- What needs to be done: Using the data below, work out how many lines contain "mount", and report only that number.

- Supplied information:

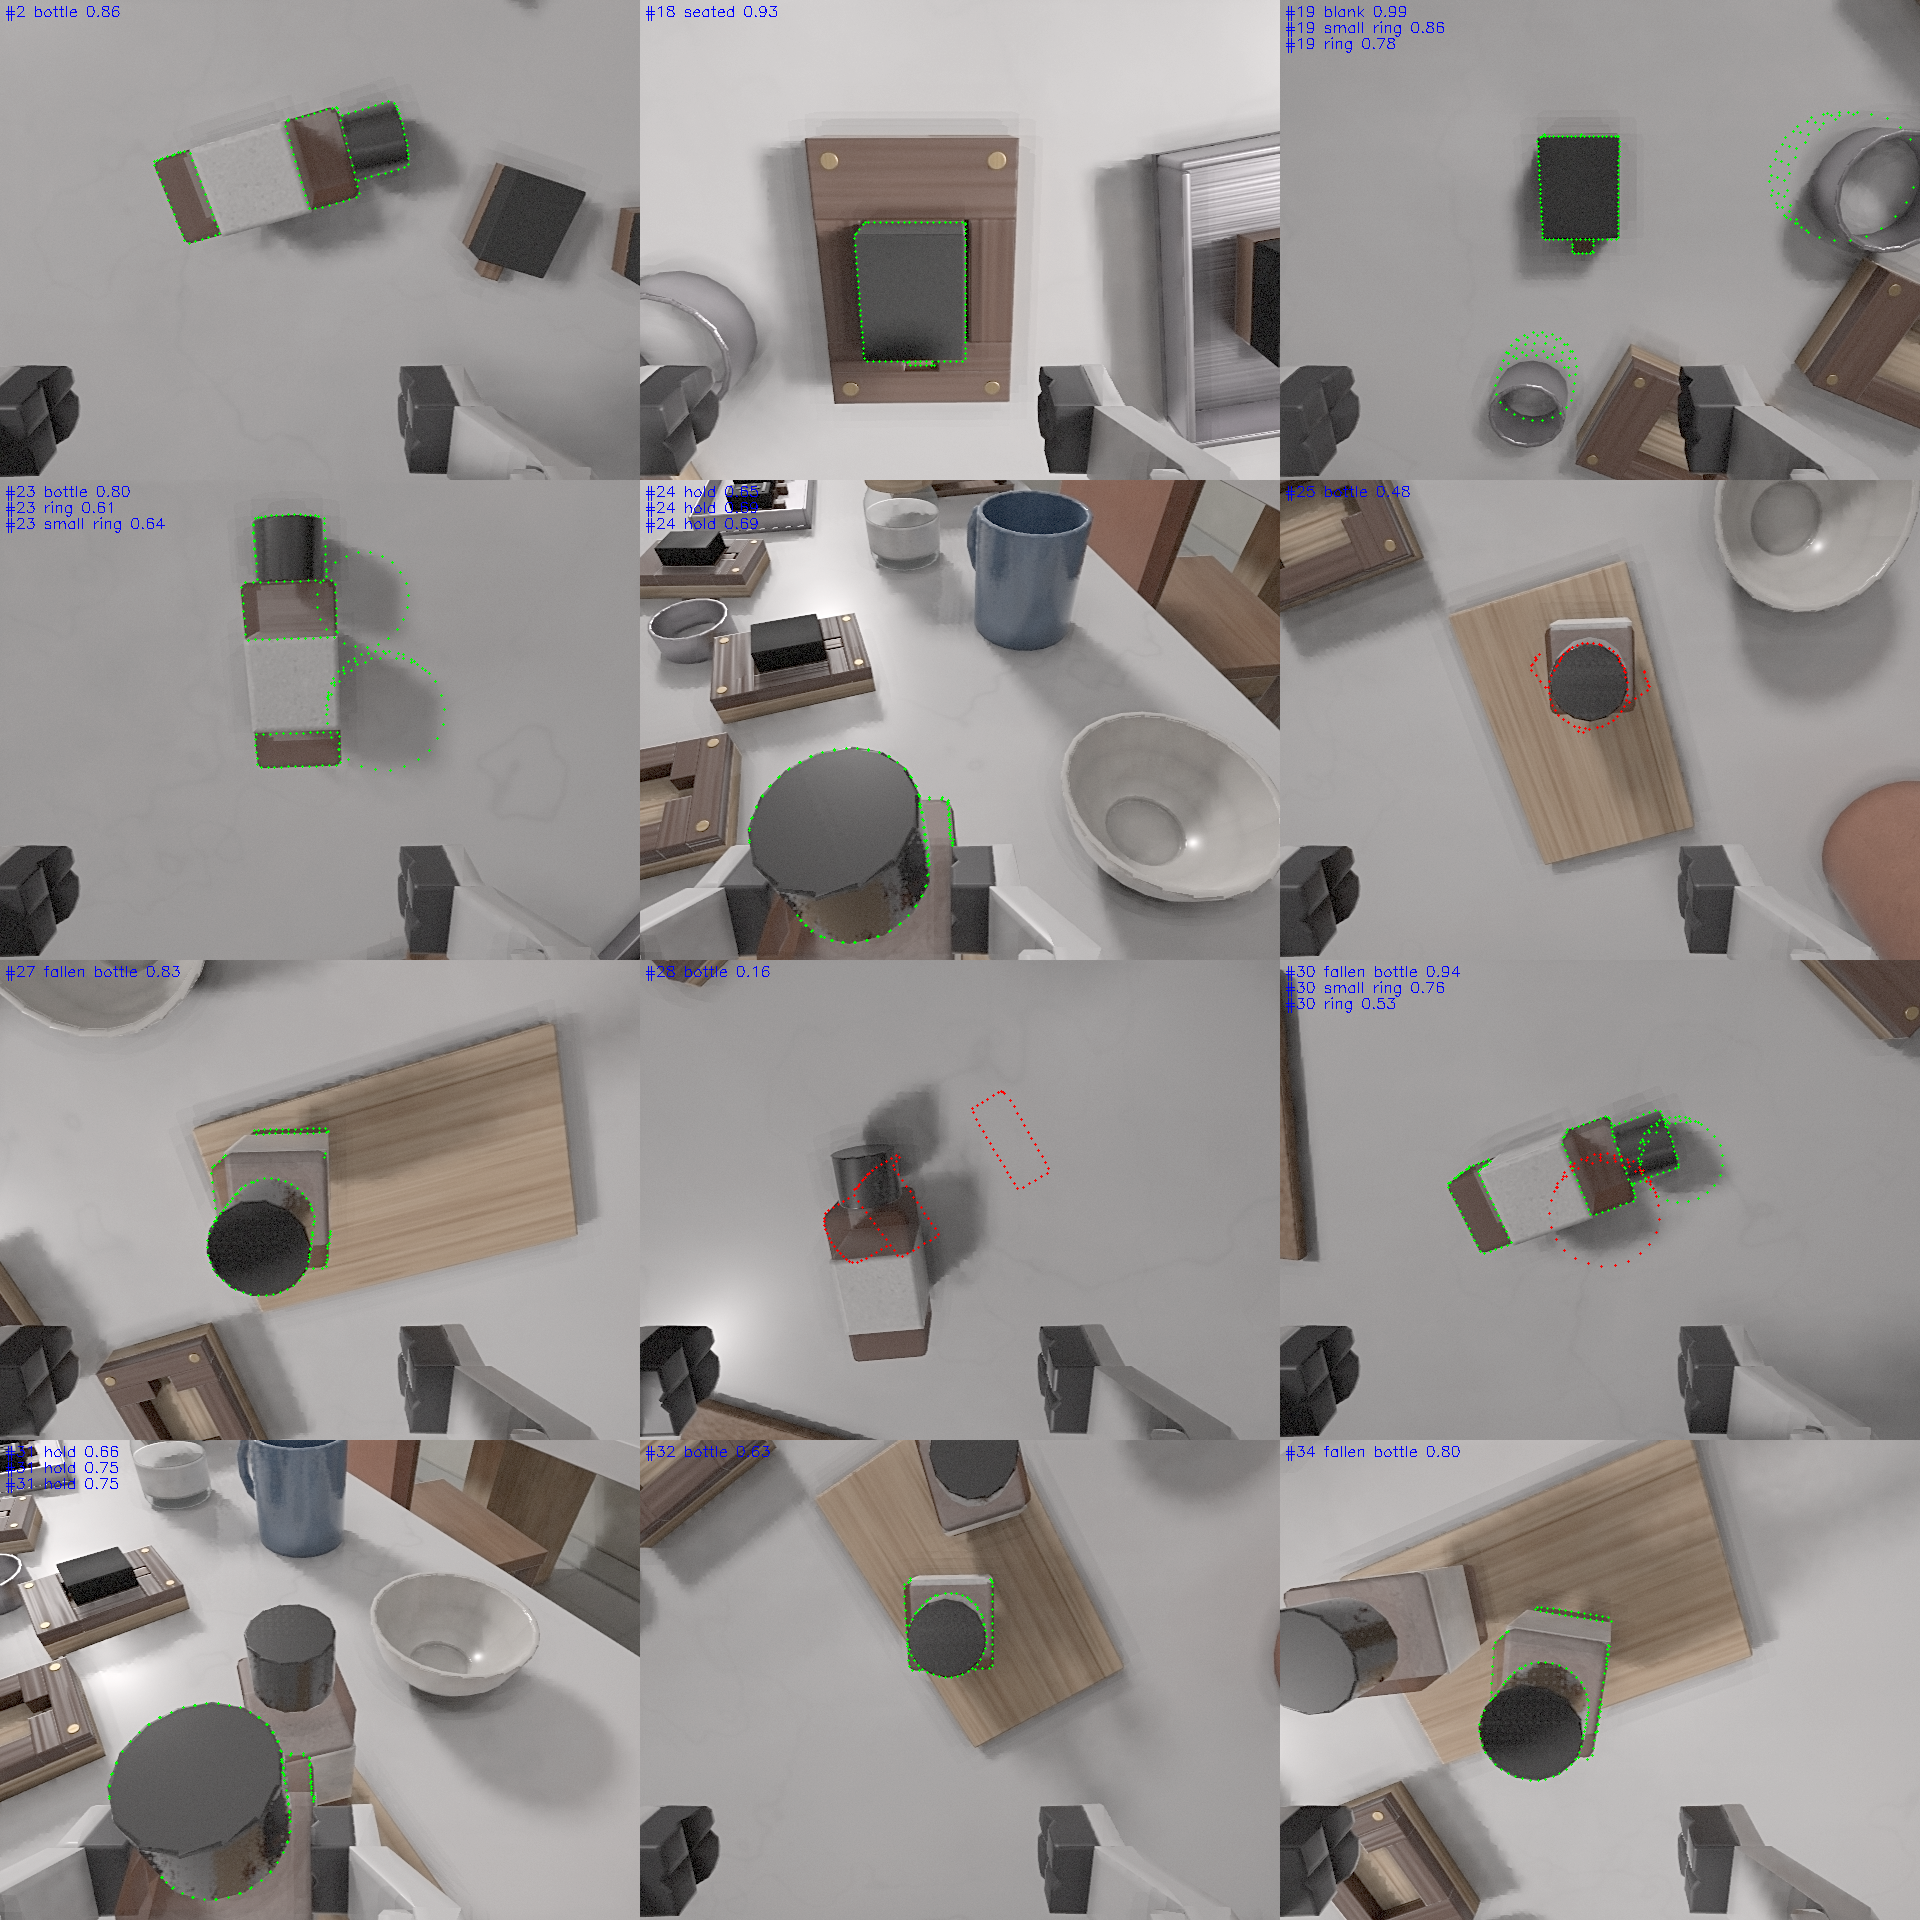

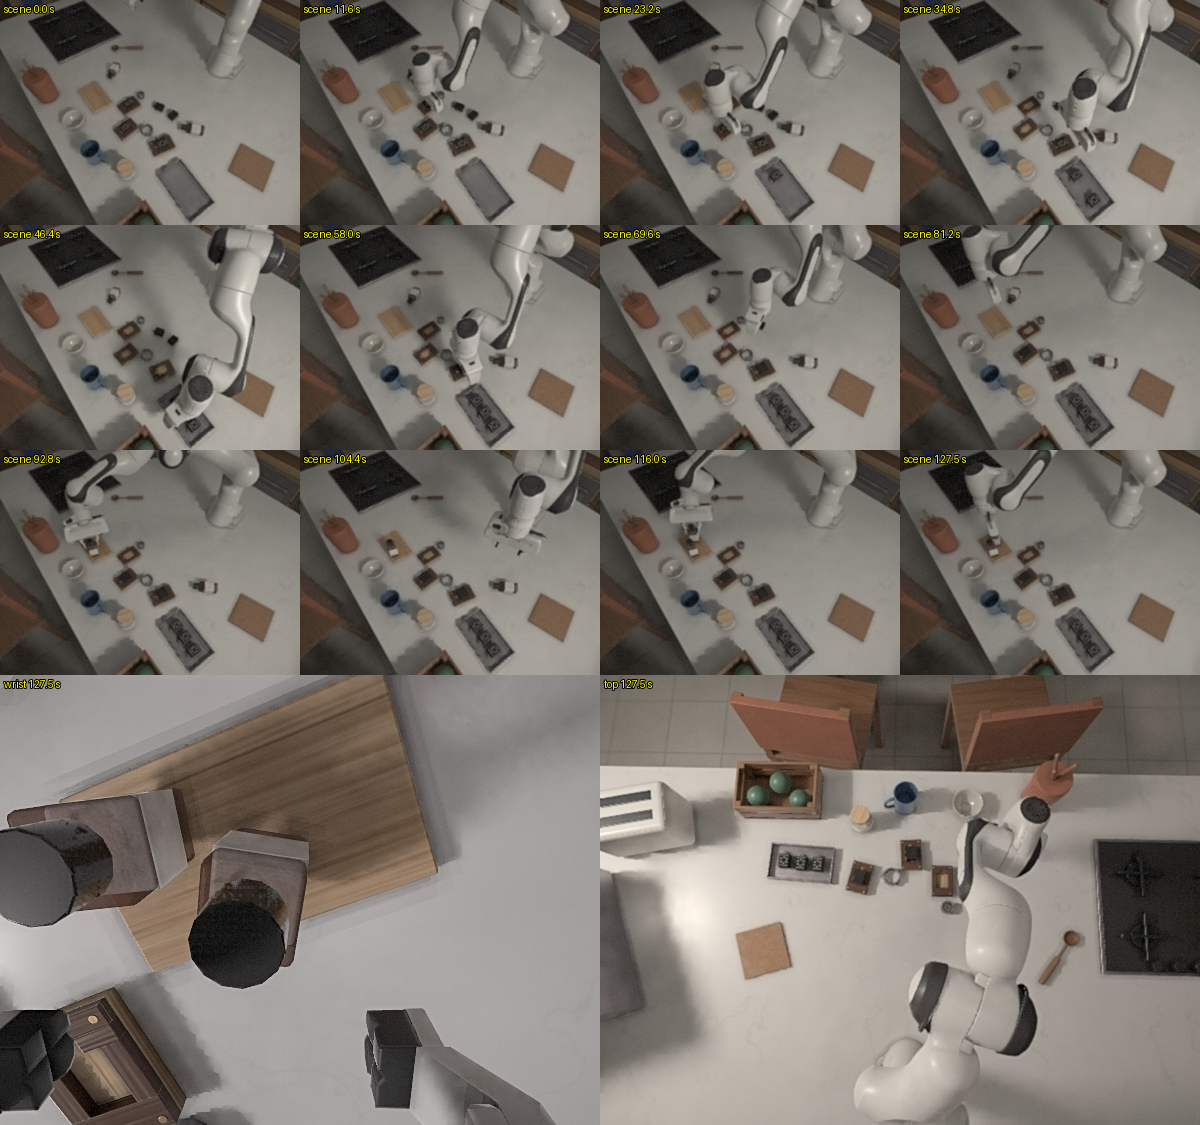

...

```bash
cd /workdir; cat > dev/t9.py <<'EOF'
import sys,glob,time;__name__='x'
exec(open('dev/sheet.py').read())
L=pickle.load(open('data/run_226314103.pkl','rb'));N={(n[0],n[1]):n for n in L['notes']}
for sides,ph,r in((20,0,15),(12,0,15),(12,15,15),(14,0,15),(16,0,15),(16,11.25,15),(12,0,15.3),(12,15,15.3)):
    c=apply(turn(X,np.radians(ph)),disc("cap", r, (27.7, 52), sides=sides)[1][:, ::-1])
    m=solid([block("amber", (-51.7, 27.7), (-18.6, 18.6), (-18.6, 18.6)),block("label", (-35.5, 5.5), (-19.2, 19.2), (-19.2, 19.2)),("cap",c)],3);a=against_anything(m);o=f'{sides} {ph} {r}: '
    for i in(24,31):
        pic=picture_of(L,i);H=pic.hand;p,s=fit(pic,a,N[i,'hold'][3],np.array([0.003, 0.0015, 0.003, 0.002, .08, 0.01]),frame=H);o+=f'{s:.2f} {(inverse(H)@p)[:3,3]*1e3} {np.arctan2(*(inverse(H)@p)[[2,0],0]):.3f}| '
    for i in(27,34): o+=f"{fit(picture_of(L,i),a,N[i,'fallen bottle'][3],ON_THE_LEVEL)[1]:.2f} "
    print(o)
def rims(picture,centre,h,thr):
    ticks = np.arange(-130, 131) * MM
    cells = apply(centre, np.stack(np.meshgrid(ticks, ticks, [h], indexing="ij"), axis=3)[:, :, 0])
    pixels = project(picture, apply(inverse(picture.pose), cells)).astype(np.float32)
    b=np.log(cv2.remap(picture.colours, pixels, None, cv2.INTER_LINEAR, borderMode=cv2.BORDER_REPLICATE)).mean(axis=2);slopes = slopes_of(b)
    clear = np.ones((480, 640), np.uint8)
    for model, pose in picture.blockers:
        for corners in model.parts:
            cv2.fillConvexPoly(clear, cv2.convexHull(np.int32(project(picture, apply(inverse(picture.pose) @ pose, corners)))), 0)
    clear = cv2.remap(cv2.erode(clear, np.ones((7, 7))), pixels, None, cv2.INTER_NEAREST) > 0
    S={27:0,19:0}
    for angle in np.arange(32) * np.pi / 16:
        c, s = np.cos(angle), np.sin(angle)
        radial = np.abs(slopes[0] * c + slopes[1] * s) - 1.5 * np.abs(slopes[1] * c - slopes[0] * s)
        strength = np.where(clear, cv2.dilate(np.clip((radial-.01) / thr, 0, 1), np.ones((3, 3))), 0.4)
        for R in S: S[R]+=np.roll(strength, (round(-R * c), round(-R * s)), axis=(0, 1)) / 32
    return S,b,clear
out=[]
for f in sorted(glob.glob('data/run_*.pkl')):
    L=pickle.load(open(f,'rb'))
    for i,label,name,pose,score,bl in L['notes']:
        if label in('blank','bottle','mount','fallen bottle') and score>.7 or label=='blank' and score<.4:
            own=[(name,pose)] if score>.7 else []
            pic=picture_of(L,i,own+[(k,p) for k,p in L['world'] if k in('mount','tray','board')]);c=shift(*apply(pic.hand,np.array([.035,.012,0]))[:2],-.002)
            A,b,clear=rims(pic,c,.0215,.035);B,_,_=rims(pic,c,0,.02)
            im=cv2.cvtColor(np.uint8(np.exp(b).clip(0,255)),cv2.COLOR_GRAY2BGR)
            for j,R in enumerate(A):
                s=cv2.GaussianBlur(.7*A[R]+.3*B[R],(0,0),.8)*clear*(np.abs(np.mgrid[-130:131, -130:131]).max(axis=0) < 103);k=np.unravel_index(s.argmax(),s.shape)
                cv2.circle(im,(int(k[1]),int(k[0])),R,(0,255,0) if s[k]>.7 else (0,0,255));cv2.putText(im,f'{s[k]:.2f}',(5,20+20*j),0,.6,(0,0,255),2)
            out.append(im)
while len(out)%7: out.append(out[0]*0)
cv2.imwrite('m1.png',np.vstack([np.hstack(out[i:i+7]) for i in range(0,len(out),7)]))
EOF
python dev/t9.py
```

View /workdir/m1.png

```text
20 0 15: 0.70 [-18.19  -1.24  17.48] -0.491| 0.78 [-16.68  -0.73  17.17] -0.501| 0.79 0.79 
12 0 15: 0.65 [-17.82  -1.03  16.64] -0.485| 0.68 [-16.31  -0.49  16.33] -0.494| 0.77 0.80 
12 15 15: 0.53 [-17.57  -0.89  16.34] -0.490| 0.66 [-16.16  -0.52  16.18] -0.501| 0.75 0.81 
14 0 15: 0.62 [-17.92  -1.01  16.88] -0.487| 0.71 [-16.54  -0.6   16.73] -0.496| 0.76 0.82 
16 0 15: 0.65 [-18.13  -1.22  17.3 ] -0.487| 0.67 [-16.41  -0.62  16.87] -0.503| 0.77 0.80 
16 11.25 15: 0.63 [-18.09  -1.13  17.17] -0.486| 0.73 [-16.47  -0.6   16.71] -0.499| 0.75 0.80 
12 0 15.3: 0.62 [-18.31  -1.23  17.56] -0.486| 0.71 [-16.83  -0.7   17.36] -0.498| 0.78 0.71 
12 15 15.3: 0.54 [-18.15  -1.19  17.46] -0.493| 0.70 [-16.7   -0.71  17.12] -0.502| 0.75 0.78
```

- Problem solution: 2